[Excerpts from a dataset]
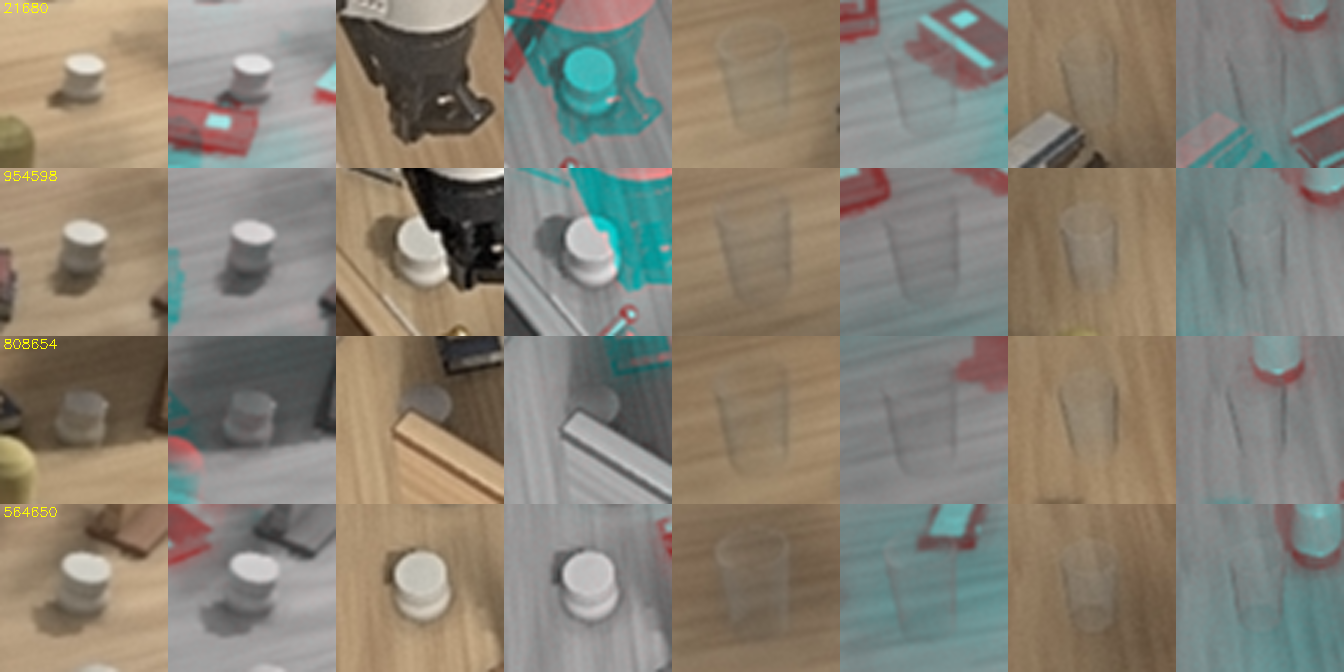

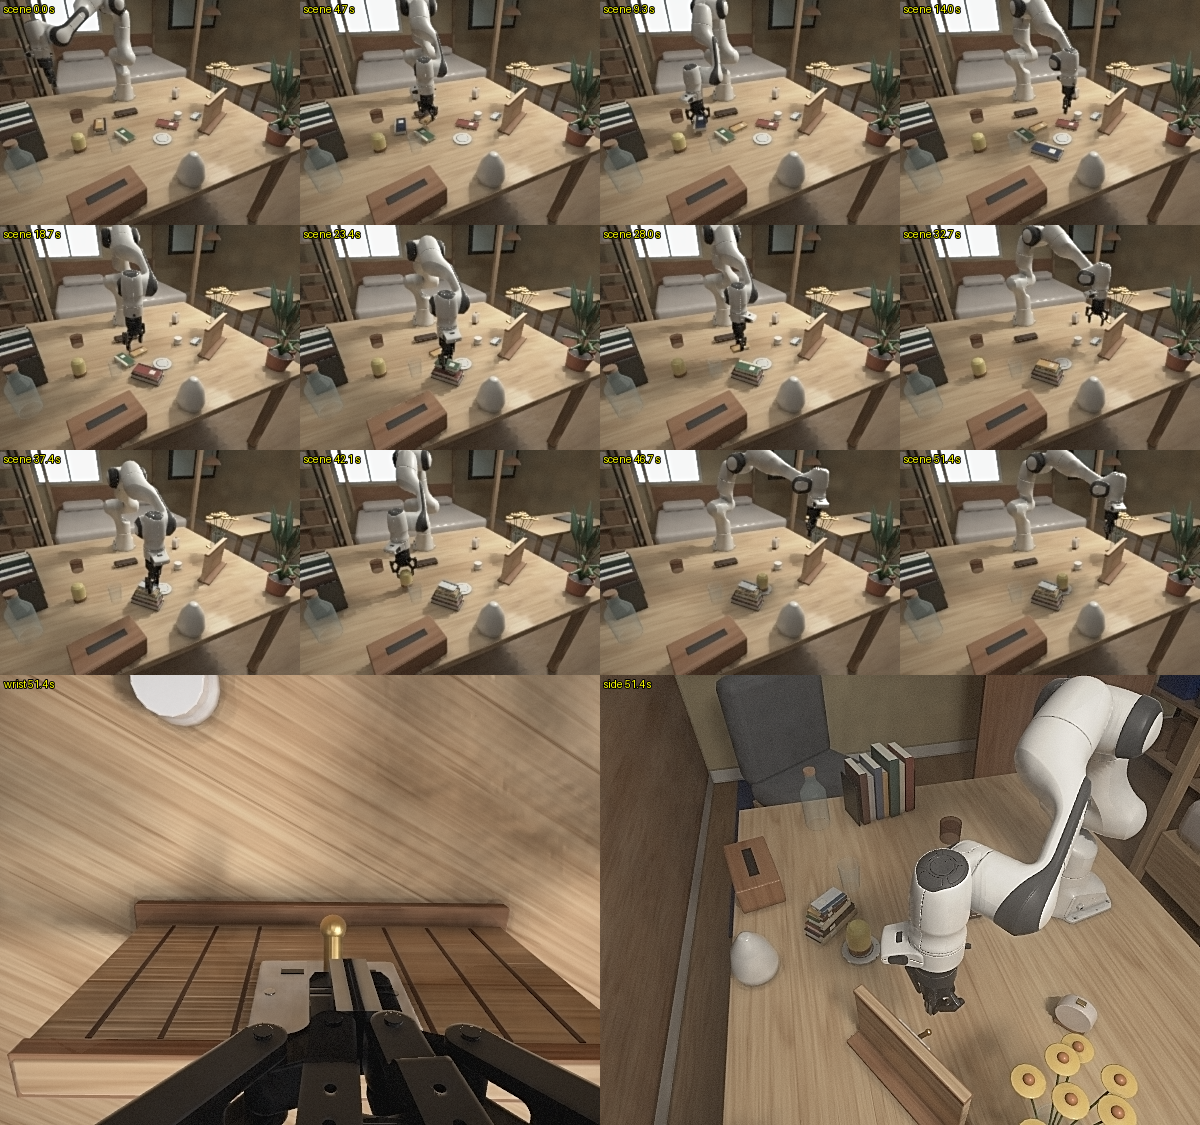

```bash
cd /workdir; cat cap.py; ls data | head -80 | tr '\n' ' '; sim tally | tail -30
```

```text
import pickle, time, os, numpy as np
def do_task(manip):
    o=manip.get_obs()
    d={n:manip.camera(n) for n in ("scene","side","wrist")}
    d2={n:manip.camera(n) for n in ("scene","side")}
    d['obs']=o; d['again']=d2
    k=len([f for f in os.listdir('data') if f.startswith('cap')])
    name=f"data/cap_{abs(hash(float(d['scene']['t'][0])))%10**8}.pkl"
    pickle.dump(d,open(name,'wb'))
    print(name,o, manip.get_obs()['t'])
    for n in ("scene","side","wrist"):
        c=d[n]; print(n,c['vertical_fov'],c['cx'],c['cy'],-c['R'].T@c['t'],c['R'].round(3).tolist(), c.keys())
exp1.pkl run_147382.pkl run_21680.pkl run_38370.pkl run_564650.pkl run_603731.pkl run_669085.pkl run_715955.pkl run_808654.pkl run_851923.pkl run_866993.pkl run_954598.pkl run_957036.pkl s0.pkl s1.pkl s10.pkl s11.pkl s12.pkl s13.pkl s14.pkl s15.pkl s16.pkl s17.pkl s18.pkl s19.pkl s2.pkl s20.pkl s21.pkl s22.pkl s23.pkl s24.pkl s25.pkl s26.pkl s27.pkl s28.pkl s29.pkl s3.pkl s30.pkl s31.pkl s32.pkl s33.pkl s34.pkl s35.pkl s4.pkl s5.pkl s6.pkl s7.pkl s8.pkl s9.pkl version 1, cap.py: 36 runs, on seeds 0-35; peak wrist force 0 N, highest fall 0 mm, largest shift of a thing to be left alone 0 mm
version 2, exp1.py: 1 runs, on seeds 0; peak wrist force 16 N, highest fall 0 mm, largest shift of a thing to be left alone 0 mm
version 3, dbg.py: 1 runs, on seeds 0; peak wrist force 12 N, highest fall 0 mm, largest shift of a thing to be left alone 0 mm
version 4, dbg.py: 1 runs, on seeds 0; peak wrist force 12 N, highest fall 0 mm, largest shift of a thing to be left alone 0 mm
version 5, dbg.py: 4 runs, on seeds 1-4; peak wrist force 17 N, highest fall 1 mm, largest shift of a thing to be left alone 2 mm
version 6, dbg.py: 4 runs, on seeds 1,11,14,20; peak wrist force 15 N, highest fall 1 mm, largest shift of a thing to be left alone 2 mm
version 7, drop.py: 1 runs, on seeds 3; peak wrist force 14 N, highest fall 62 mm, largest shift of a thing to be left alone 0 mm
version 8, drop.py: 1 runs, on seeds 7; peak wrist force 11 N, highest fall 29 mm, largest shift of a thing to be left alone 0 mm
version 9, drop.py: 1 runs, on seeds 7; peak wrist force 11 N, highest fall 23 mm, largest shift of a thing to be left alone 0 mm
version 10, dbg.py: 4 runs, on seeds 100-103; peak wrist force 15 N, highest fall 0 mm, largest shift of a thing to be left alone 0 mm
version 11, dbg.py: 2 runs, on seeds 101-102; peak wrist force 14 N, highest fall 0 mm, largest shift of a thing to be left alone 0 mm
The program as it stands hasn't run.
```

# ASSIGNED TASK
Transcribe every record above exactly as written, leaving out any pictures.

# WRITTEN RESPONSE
```bash
cd /workdir; cat cap.py; ls data | head -80 | tr '\n' ' '; sim tally | tail -30
```

```text
import pickle, time, os, numpy as np
def do_task(manip):
    o=manip.get_obs()
    d={n:manip.camera(n) for n in ("scene","side","wrist")}
    d2={n:manip.camera(n) for n in ("scene","side")}
    d['obs']=o; d['again']=d2
    k=len([f for f in os.listdir('data') if f.startswith('cap')])
    name=f"data/cap_{abs(hash(float(d['scene']['t'][0])))%10**8}.pkl"
    pickle.dump(d,open(name,'wb'))
    print(name,o, manip.get_obs()['t'])
    for n in ("scene","side","wrist"):
        c=d[n]; print(n,c['vertical_fov'],c['cx'],c['cy'],-c['R'].T@c['t'],c['R'].round(3).tolist(), c.keys())
exp1.pkl run_147382.pkl run_21680.pkl run_38370.pkl run_564650.pkl run_603731.pkl run_669085.pkl run_715955.pkl run_808654.pkl run_851923.pkl run_866993.pkl run_954598.pkl run_957036.pkl s0.pkl s1.pkl s10.pkl s11.pkl s12.pkl s13.pkl s14.pkl s15.pkl s16.pkl s17.pkl s18.pkl s19.pkl s2.pkl s20.pkl s21.pkl s22.pkl s23.pkl s24.pkl s25.pkl s26.pkl s27.pkl s28.pkl s29.pkl s3.pkl s30.pkl s31.pkl s32.pkl s33.pkl s34.pkl s35.pkl s4.pkl s5.pkl s6.pkl s7.pkl s8.pkl s9.pkl version 1, cap.py: 36 runs, on seeds 0-35; peak wrist force 0 N, highest fall 0 mm, largest shift of a thing to be left alone 0 mm
version 2, exp1.py: 1 runs, on seeds 0; peak wrist force 16 N, highest fall 0 mm, largest shift of a thing to be left alone 0 mm
version 3, dbg.py: 1 runs, on seeds 0; peak wrist force 12 N, highest fall 0 mm, largest shift of a thing to be left alone 0 mm
version 4, dbg.py: 1 runs, on seeds 0; peak wrist force 12 N, highest fall 0 mm, largest shift of a thing to be left alone 0 mm
version 5, dbg.py: 4 runs, on seeds 1-4; peak wrist force 17 N, highest fall 1 mm, largest shift of a thing to be left alone 2 mm
version 6, dbg.py: 4 runs, on seeds 1,11,14,20; peak wrist force 15 N, highest fall 1 mm, largest shift of a thing to be left alone 2 mm
version 7, drop.py: 1 runs, on seeds 3; peak wrist force 14 N, highest fall 62 mm, largest shift of a thing to be left alone 0 mm
version 8, drop.py: 1 runs, on seeds 7; peak wrist force 11 N, highest fall 29 mm, largest shift of a thing to be left alone 0 mm
version 9, drop.py: 1 runs, on seeds 7; peak wrist force 11 N, highest fall 23 mm, largest shift of a thing to be left alone 0 mm
version 10, dbg.py: 4 runs, on seeds 100-103; peak wrist force 15 N, highest fall 0 mm, largest shift of a thing to be left alone 0 mm
version 11, dbg.py: 2 runs, on seeds 101-102; peak wrist force 14 N, highest fall 0 mm, largest shift of a thing to be left alone 0 mm
The program as it stands hasn't run.
```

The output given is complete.